Sindir KPU Rahasiakan Dokumen Syarat Capres, Ray Rangkuti: Aneh bin Ajaib Penganut Paham Mulyonoisme
- Dok. Pribadi Ray Rangkuti
VIVA Jakarta - Komisi Pemilihan Umum (KPU) tengah menuai kritik publik karena manuvernya menetapkan keputusan yang merahasiakan 16 dokumen syarat capres dan cawapres. Cara KPU itu dinilai bertentangan dengan prinsip pemilu demokratis.
Salah satu yang mengkritik keras adalah pengamat politik Ray Rangkuti. Dia heran dengan Surat Keputusan KPU No 731/2025 tentang dokumen capres dan cawapres yang dikecualikan untuk dibuka kepada umum.
Bagi dia, keputusan KPU itu aneh karena dirinya tak punya argumen yang rasional dan progresif.
"Sangat aneh bin ajaib. Saya tidak mendapatkan argumen yang rasional, progresif dan menunjang pemilu yang jurdil di dalamnya," kata Ray saat dikonfirmasi VIVA Jakarta, pada Senin, 15 September 2025.
Ray menyindir aturan ala KPU bertentangan dengan prinsip pemilu demokratis. Dia mengingatkan demokrasi itu menganut prinsip Utama terkait transparansi, partisipasi dan akuntabel.
"Prinsip ini juga diatur dalam UU No 7/2017 Pasal 5 ayat (2), yang menyatakan bahwa penyelenggaraan pemilu dilakukan berdasarkan asas terbuka, akuntabel, dan profesional, serta dalam Pasal 474, yang mengatur partisipasi masyarakat dalam pemantauan dan pengawasan pemilu," lanjut Ray.
{{ photo_id=1354 }}
Pun, ia mengingatkan 16 poin yang dibatasi KPU untuk dapat diakses justru merupakan poin penting dan urgent. Ray mencontohkan dokumen laporan harta kekayaan pribadi capres dan cawapres ke KPK, surat pengadilan belum pernah dipenjara, hingga bukti kelulusan berupa ijazah.
"Yang paling ajaib, ketentuan dimaksud tidak lagi berlaku setelah 5 tahun pemilu. Alias, saat di mana tidak lagi dibutuhkan untuk mengetahui dan menguji keabsahan administratif mereka, baru dokumen yang dimaksud dapat diakses," jelas Ray.

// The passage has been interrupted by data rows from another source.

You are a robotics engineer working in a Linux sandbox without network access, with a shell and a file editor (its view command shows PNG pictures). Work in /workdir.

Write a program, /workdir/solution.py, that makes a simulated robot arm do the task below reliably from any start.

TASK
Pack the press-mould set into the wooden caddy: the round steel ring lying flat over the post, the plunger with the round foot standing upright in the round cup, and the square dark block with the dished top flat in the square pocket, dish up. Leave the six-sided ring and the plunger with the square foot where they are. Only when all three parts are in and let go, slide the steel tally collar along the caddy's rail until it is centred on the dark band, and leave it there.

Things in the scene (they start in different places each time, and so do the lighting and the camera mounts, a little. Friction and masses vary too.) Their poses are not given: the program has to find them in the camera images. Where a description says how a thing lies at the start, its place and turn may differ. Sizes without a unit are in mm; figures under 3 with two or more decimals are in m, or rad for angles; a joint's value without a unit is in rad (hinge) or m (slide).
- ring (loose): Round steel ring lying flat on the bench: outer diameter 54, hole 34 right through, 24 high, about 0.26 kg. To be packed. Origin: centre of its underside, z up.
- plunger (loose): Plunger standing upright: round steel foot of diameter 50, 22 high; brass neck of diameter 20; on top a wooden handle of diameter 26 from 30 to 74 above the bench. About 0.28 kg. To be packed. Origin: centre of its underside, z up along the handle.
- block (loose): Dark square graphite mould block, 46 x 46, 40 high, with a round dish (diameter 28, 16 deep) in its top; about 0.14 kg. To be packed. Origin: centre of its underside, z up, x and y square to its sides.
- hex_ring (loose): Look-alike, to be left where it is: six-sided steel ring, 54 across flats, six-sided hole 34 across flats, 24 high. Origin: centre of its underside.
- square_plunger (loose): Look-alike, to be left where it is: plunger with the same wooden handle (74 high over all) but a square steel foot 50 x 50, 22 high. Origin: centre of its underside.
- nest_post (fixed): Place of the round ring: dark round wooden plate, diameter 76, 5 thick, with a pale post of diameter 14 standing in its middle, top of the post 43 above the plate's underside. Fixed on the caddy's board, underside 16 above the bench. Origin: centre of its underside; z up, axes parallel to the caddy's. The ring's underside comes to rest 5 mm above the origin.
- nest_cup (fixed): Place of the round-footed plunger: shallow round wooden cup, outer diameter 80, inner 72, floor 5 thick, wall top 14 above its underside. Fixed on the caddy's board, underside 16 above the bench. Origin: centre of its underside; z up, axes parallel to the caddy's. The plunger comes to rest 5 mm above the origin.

Bagi dia, keputusan KPU itu benar-benar terbalik. Ray menyoroti bukan sekali ini saja KPU membuat aturan yang bertolak belakang dengan kemajuan pemilu jurdil dan demokrasi.
Ray mencontohkan saat KPU yang dipersoalkan karena menerima pendaftaran Gibran Rakabuming Raka sebagai cawapres saat di mana PKPU belum diubah. Begitupun keputusan lain KPU yang tak mendukung untuk kebaikan pemilu.
"Soal ketentuan tidak membulatkan bilangan desimal ke 1% untuk pemenuhan 3% calon perempuan di dapil kalah di pengadilan. Jadi, kita menemukan anggota KPU yang terlihat enggan mendorong pemilu jurdil, transparan, partisipatif dan akuntabel," tutur Ray.
Lebih lanjut, ia menyinggung KPU yang seperti lebih nyaman berlindung di belakang kehendak partai politik daripada mendorong satu pemilu yang mengarusutamakan partisipasi, transparansi, akuntabilitas.
"Utamanya juga mencegah para koruptor atau calon koruptor masuk ke jabatan publik. Salah satunya adalah mendorong keterbukaan informasi atas harta kekayaan para capres/cawapres. Bukan menutupnya," sebut Ray.
Ray menyindir KPU sebagai petugas Komisi II DPR. Ia mengatakan demikian karen KPU banyak membuat aturan yang mereka buat lebih sesuai dengan keinginan partai politik.
Namun, ia menyebut KPU bukan sekadar petugas Komisi II DPR. Tapi, ia menyindir KPU sebagai penganut paham Mulyonoisme.
"Sekarang, saya kira, KPU bukan saja terlihat sebagai petugas Komisi II tapi juga seperti penganut paham Mulyonoisme. Paham yang melihat transparansi, partisipasi, akuntabilitas sebagai gangguan dan menciptakan buzzer sebagai jawaban," tutur Ray.